Enhanced denitrification performance in iron-carbon wetlands through biomass addition: Impact on nitrate and ammonia transformation

This study investigated the influence of biomass addition on the denitrification performance of iron-carbon wetlands. During long-time operation, the effluent NO3−-N concentration of CW-BFe was observed to be the lowest, registering at 0.418 ± 0.167 mg/L, outperforming that of CW-Fe, which recorded 1.467 ± 0.467 mg/L. However, the effluent NH4+-N for CW-BFe increased to 1.465 ± 0.121 mg/L, surpassing CW-Fe's 0.889 ± 0.224 mg/L. Within a typical cycle, when establishing first-order reaction kinetics based on NO3−-N concentrations, the introduction of biomass was found to amplify the kinetic constants across various stages in the iron-carbon wetland, ranging between 2.4 and 5.4 times that of CW-Fe.

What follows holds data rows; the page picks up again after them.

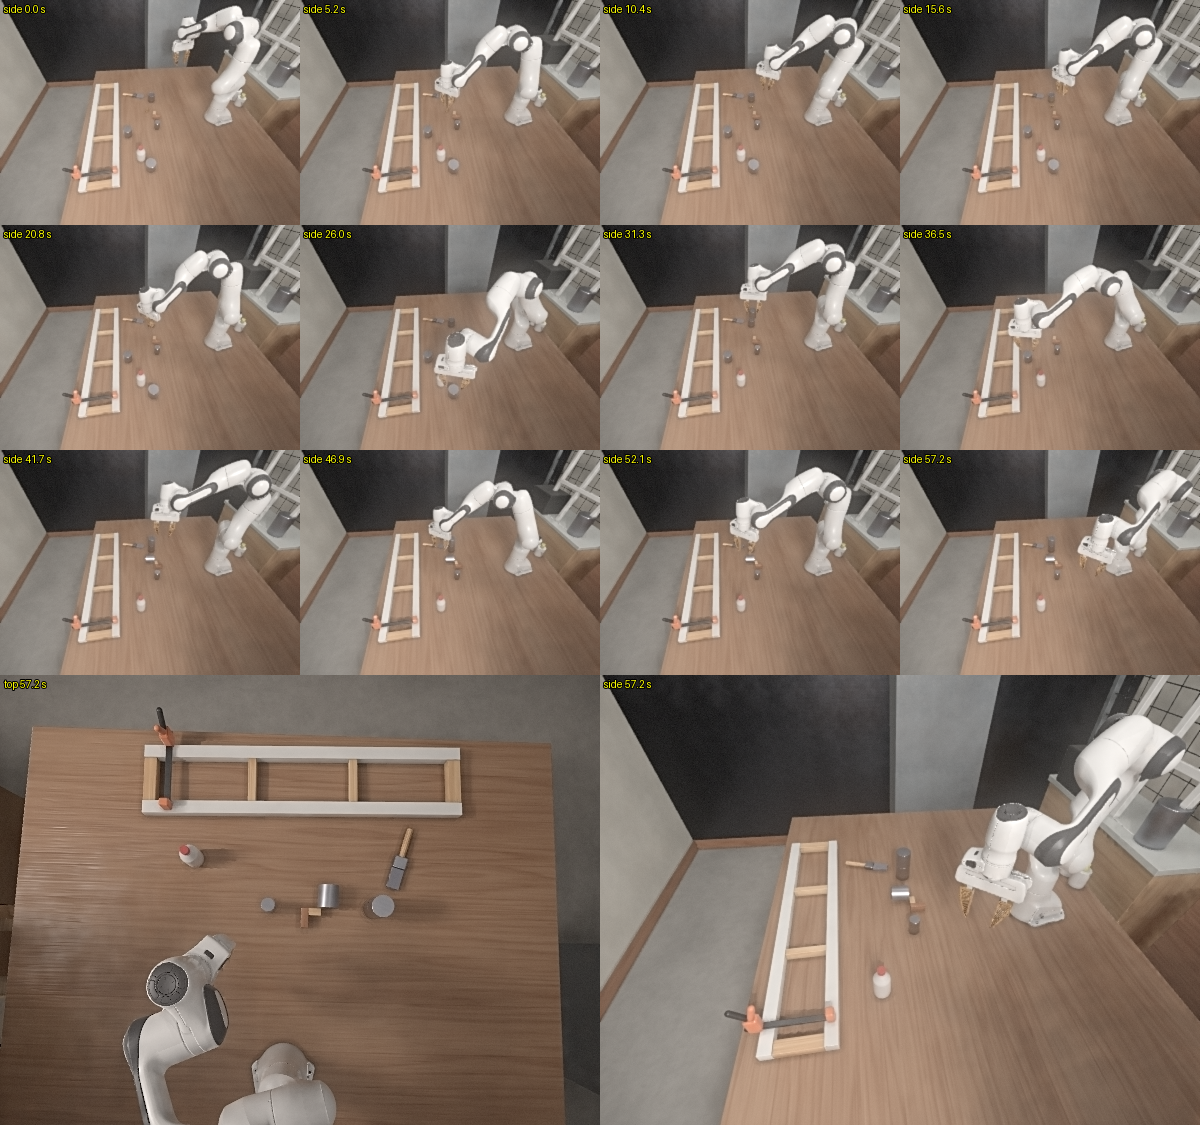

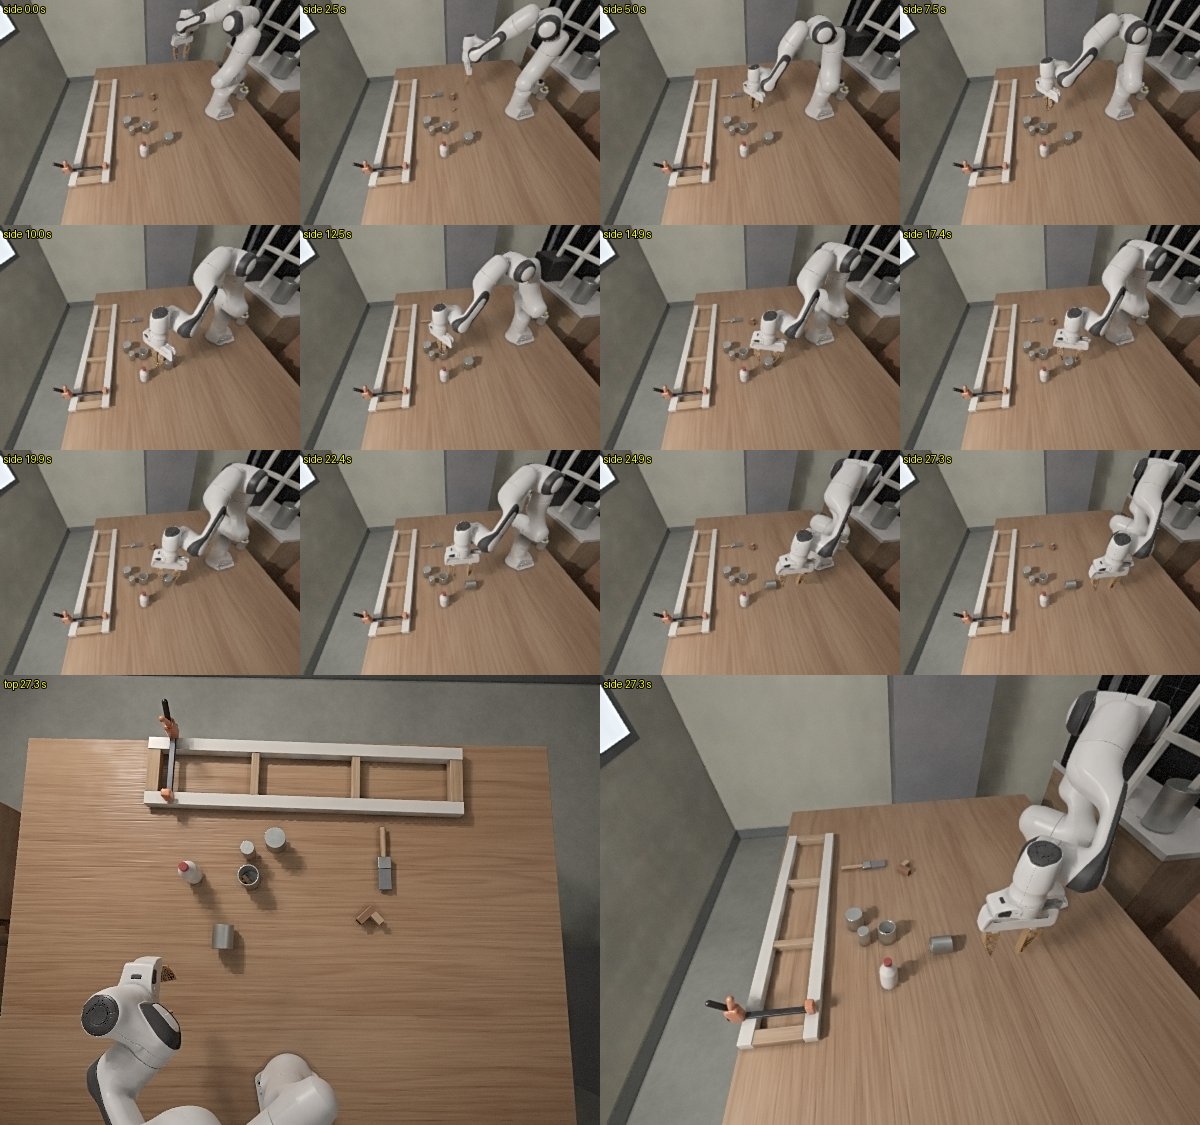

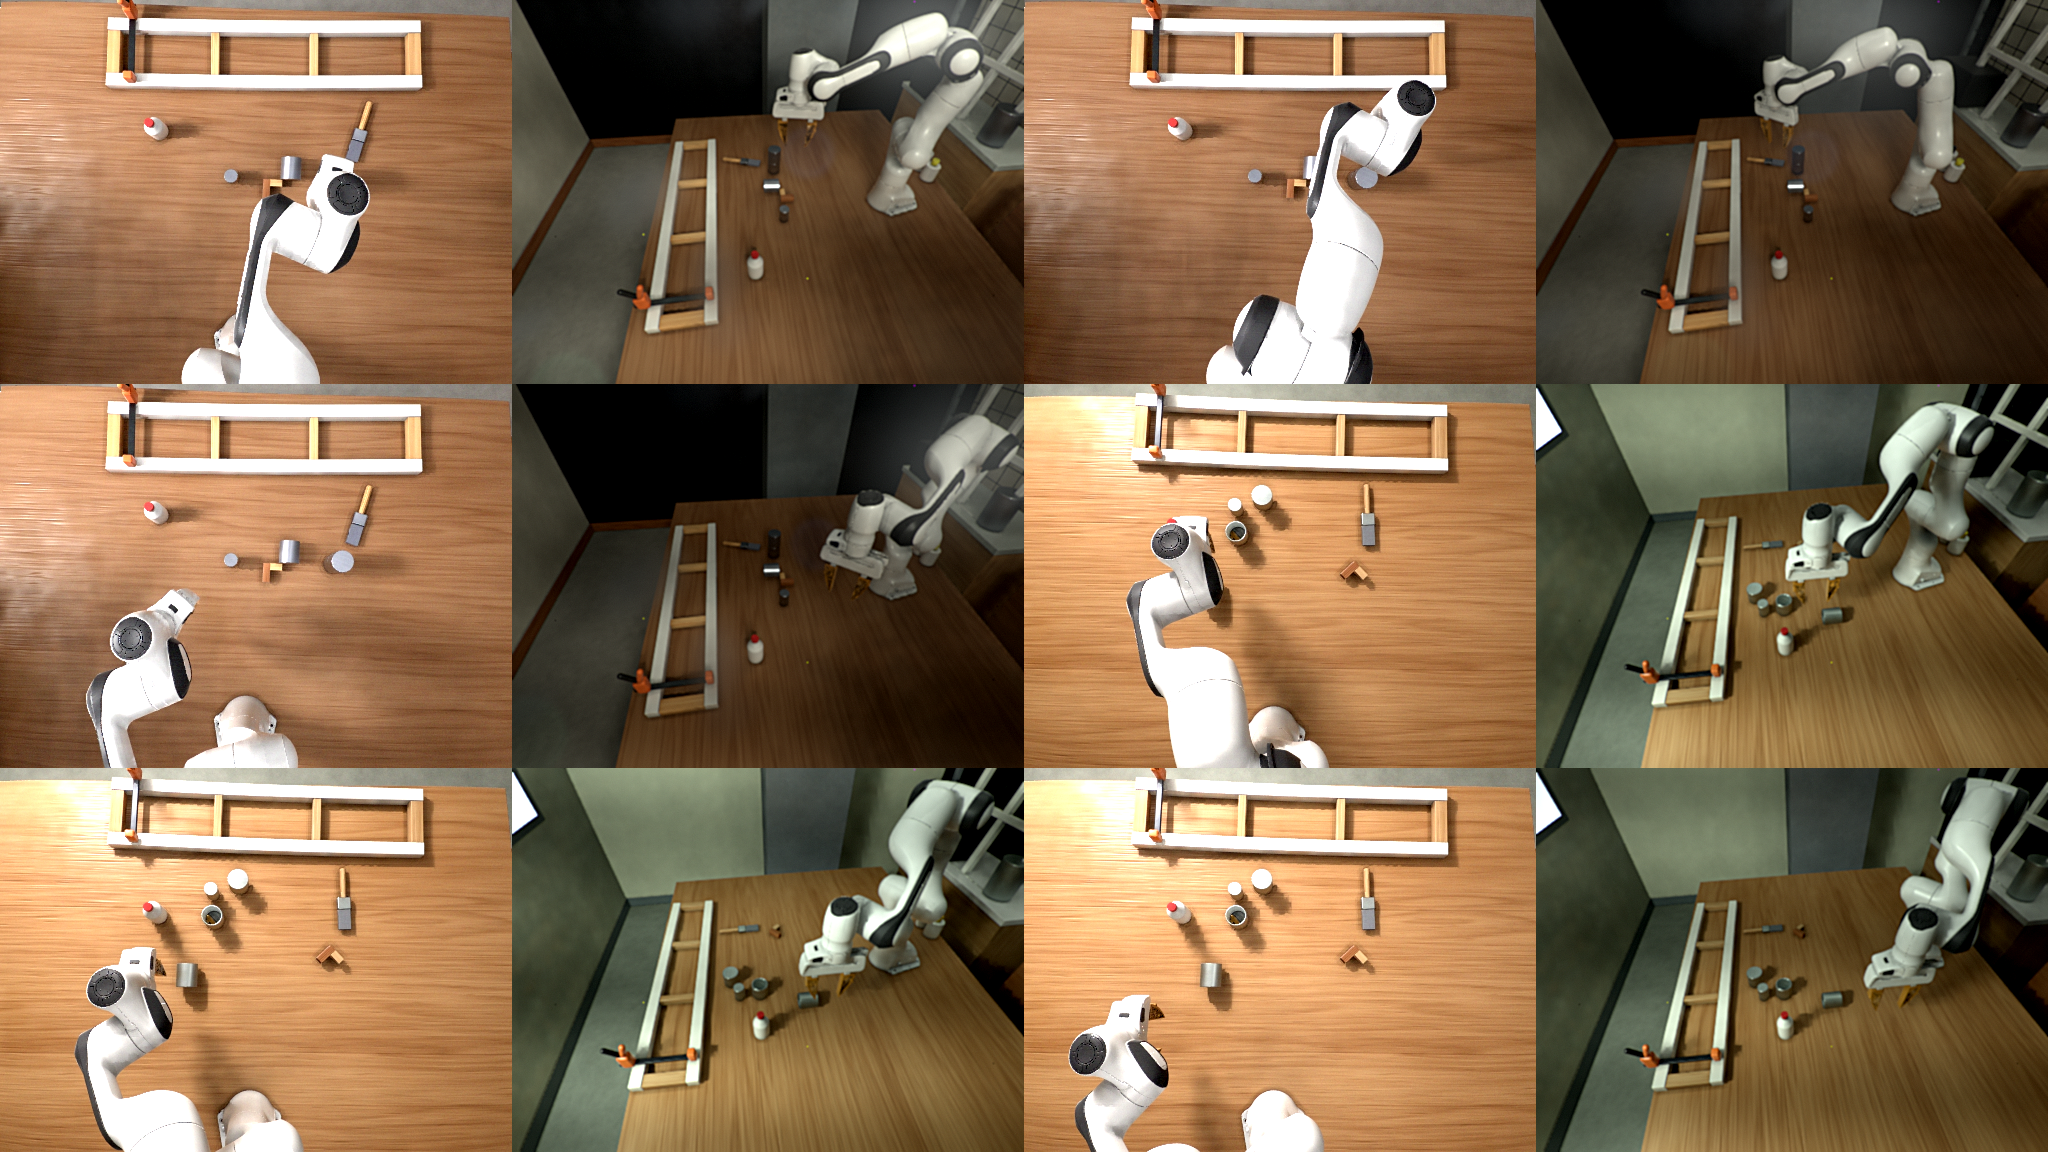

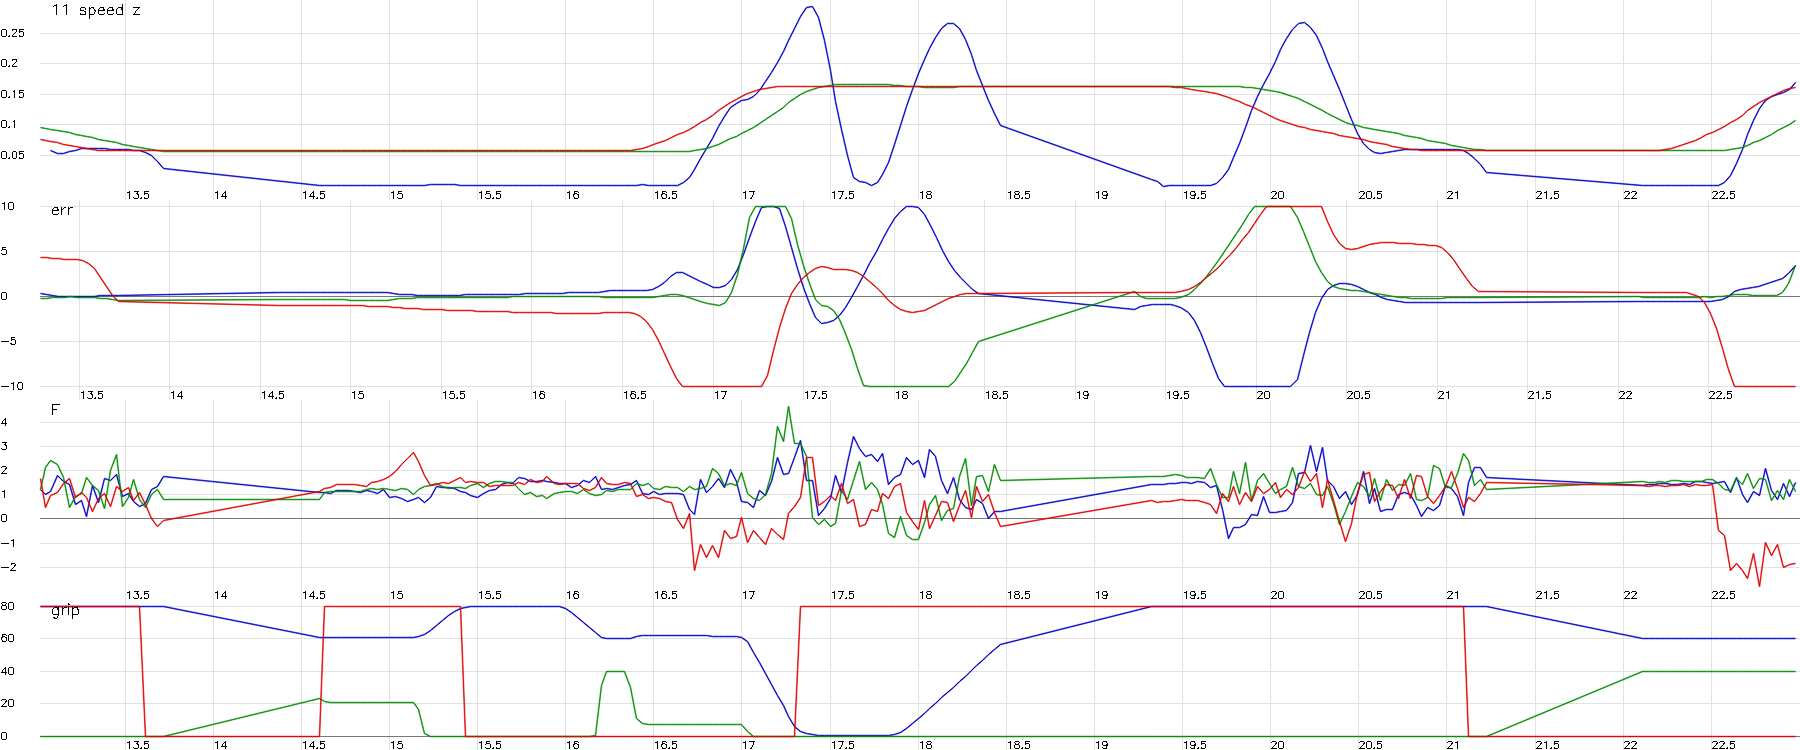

A metagenomic analysis indicated that biomass augments the reduction of NO3−-N and NO2−-N nitrogen and significantly bolsters the dissimilation nitrate reduction to ammonia pathway. Conversely, it impedes the reduction of N2O, leading to a heightened proportion of 2.715 % in CW-BFe's nitrogen mass balance, a stark contrast to CW-Fe's 0.379 %.